Frage an Johannes Kahrs von Ernst A. bezüglich Gesellschaftspolitik, soziale Gruppen
Sehr geehrter Herr Kahrs,
rechtzeitig vor der Bundestagswahl sah ich Sie nun auch wieder in einer Anzeige des "Hinnerk" (Hamburgs schwules Stadtmagazin, Heft 8/09). Es freut mich als politisch engagiertem Schwulen ja immer besonders, wenn Politiker zur rechten Zeit ihr Herz für die Rechte gleichgeschlechtlicher Lebensformen entdecken.
Daher würde ich jetzt gern von Ihnen wissen, für welche konkreten Veränderungen hinsichtlich der Gleichstellung gleichgeschlechtlicher Lebensformen Sie einzutreten gedenken - auch, da Sie mir sowohl als Bundesbeauftragter der Lesben und Schwulen als auch als Abgeordneter der Hamburger Bürgerschaft bisher in der Schwulenpolitik weder durch besonderes Engagement noch durch mutige Vorschläge besonders aufgefallen sind.

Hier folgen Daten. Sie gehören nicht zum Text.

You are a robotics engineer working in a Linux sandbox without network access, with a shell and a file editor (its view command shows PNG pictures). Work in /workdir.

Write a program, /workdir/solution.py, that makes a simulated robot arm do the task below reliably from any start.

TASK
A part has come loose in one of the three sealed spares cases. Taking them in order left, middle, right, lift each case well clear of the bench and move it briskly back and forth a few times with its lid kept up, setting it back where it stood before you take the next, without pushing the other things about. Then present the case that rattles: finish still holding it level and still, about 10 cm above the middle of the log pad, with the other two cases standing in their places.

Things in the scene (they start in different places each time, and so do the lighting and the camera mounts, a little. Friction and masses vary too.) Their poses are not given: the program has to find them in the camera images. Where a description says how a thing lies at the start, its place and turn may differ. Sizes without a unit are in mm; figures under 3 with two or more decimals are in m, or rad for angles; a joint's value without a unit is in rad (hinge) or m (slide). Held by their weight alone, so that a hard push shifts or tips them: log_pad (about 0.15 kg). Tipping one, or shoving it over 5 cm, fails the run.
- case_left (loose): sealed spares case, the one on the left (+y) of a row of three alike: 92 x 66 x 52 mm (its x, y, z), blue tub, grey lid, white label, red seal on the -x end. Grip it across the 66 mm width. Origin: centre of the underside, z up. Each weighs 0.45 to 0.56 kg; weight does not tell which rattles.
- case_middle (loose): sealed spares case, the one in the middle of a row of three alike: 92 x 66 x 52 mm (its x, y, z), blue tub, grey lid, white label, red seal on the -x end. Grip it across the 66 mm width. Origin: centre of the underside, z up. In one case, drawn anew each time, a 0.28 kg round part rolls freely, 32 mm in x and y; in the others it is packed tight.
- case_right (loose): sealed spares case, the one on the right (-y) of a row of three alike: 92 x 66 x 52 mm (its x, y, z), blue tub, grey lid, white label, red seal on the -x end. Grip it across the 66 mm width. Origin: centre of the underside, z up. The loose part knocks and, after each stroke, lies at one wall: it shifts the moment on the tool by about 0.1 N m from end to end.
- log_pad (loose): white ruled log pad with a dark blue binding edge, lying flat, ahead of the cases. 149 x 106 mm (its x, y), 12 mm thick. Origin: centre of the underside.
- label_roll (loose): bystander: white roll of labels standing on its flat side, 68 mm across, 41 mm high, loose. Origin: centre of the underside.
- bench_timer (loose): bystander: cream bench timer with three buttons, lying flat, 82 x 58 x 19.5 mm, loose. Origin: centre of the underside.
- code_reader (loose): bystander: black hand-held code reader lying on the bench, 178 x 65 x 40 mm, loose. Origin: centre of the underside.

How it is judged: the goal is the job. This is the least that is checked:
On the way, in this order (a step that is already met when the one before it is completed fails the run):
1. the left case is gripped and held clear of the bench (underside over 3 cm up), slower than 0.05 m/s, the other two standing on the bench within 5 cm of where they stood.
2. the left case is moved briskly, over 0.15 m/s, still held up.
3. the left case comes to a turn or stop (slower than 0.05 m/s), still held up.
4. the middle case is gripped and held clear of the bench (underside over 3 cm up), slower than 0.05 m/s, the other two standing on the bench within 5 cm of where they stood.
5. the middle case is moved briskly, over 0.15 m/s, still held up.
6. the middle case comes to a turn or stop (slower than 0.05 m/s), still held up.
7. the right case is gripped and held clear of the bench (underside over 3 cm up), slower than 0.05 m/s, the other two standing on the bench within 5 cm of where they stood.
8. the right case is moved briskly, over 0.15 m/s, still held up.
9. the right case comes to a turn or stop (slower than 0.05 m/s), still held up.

Einer Antwort von Ihnen sehe ich mit besonderem Interesse entgegen.
Mit freundlichem Gruß
Ernst Albers-Buttstädt
Sehr geehrter Herr Albers-Buttstädt,
vielen Dank für Ihre Frage.
Eins gleich voran: Ich war nie Abgeordneter der Hamburgischen Bürgerschaft.
Ich bin seit 2008 Beauftragter der SPD-Bundestagsfraktion für die Belange von Lesben und Schwulen. Ich habe aus meiner sexuellen Orientierung nie einen Hehl gemacht und mich stets für die Gleichstellung von Lesben und Schwulen eingesetzt. Dabei verstand ich mich jedoch nie als „Schwulenpolitiker“, sondern als „schwuler Politiker“. Gerade weil ich für die rechtliche und soziale Gleichstellung von Schwulen und Lesben kämpfe, will ich mich nicht auf dieses Politikfeld reduzieren lassen. Seit 1998 gab es auf diesem Gebiet keinen Fortschritt ohne die SPD bzw. deren maßgeblicher Beteiligung. Es war die rot-grüne Koalition, die 2001 das Lebenspartnerschaftsgesetz I verabschiedet hat, wobei der zweite Teil dieses Gesetzes, der die vollständige Gleichstellung der Lebenspartnerschaft mit der Ehe gebracht hätte, damals am Widerstand der unionsgeführten Länder im Bundesrat scheiterte.
In der Großen Koalition haben wir mit der CDU/CSU leider einen Partner, der sich jeder Verbesserung mit zähem Widerstand entgegenstellt. Die Kräfteverhältnisse sind überdies anders als z.B. unter rot-grün: die Große Koalition besteht nicht aus einem großen und einem kleinen Partner, sondern aus faktisch gleichaufliegenden Fraktionen. Es ist logisch, dass unter diesen Umständen Fortschritte auf dem Gebiet der Schwulenpolitik deutlich erschwert sind. Aber auch hier konnte die SPD sich in einigem durchsetzen: insbesondere ist dabei die Anhebung des Freibetrags bei der Erbschaftssteuer auf 500.000 Euro zu erwähnen. Damit sind die allermeisten Erbschaften faktisch denen unter Ehepartnern gleichgestellt worden.
Schwulenpolitik vollzieht sich im übrigen nicht nur in großen, schlagzeilenträchtigen Schritten. Die Regelungen, die Ehepartner betreffen, finden sich in fast allen Rechtsgebieten und bestehen oft nur aus kleinen Sätzen im Gesetzestext.
Im übrigen ist die Haltung der SPD völlig klar: wir wollen die vollständige Gleichstellung der Eingetragenen Lebenspartnerschaft mit der Ehe. Dazu gehören insbesondere Änderungen im Adoptions-, Renten-, Hinterbliebenen- und Bundesbeamtenrecht. Wie auch immer die Kräfteverhältnisse in der kommenden Legislaturperiode aussehen: Fortschritt gibt es nur mit der SPD.